The Ideal School Supply List for September

With back-to-school, the number one request I get is around school supplies – what to buy? There is really no one product that does it all for students, but often, the biggest mistake parents and students make when buying school supplies is purchasing supplies that make organization too complicated because there are too many pieces to track down. Students will often come to see us totally overwhelmed, and we quickly find they have at least two or three different places they use to access and store information for each class. If they have six or seven classes, that is a recipe for disaster come November or March.

My biggest tip in purchasing organization supplies is help them consolidate, so that if they went to the library with the binder and textbook (or tablet or computer, if they are at a one-to-one school) they would have everything they need for the class in one place.
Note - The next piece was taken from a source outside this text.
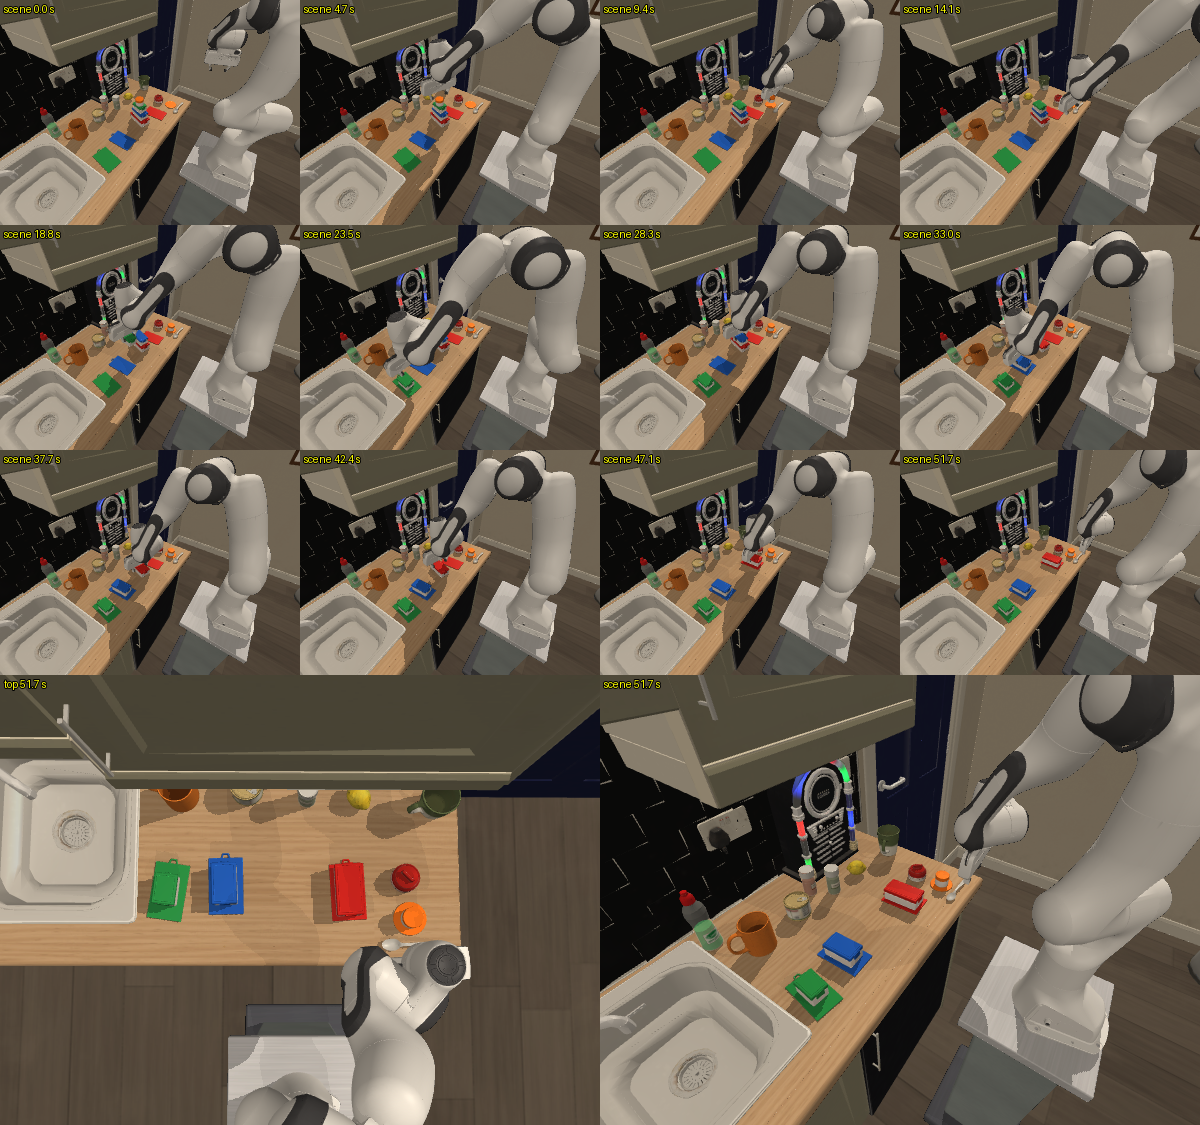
The supplies I encourage students and parents to purchase are fairly simple. I find that simple (and relatively inexpensive) supplies help make it easier for a student to create and maintain a workable organization system. And, if and when they get off track (and inevitably, it happens!), it’s easier for students to regroup and get back on track. I give links below so you could see what I refer to:

Binders – I recommend hardback, 1″ to 1 1/2″ binders without a lot of the excess accouterments – your child does not need a pocket in the front, because the goal should be everything is filed away in the binder rather than stuffed in the front pocket – I get the view ones so kids can slide in a cover sheet on the front and decorate for each class.

Dividers – 5 to 7 tab dividers, I find the ones where students slide in the tab work best (younger students might need help sliding those in). Have them create different sections for notes, homework, handouts, test/quizzes, and paper – or whatever the teacher recommends.

Reinforced binder paper I encourage students to use reinforced binder paper for their classes rather than spiral notebooks. It makes it easier to get back on track if they forget something for a day, and ideally all the papers are kept in their binder.

Written planner – Many students (and adults) find that writing things down can be incredibly helpful in terms of prioritizing, and a written planner helps with the all in one place philosophy. I have students map out their week in terms of assignments, activities, appointments, homework time in order to help them plant the seed with ways they can be more organized. Some schools give planners out to students, but for those that don’t, I recommend ones with a day to a page so they have more room to write things down. Often, online systems aren’t as straightforward, or provide an unintended distraction – the minute a student goes online to “check the homework,” 30 to 45 minutes is lost doing other things. There are a lot to choose from, but I like this one from Paper Source the best.

Traveling hole puncher (and a good solid one for home) – The goal is to help students learn to hole punch all their papers and file them away, rather than stuff them in a folder where papers are more likely to pile up and get lost or crumpled.

Reinforcements – To try and avoid those constant tears that make pages fall out of binders…

Much of this comes down to patience and consistency – parents and students can buy the best supplies, but within a week everything can go back to normal if there isn’t a routine in place to help build habits, regroup, and create a workable routine.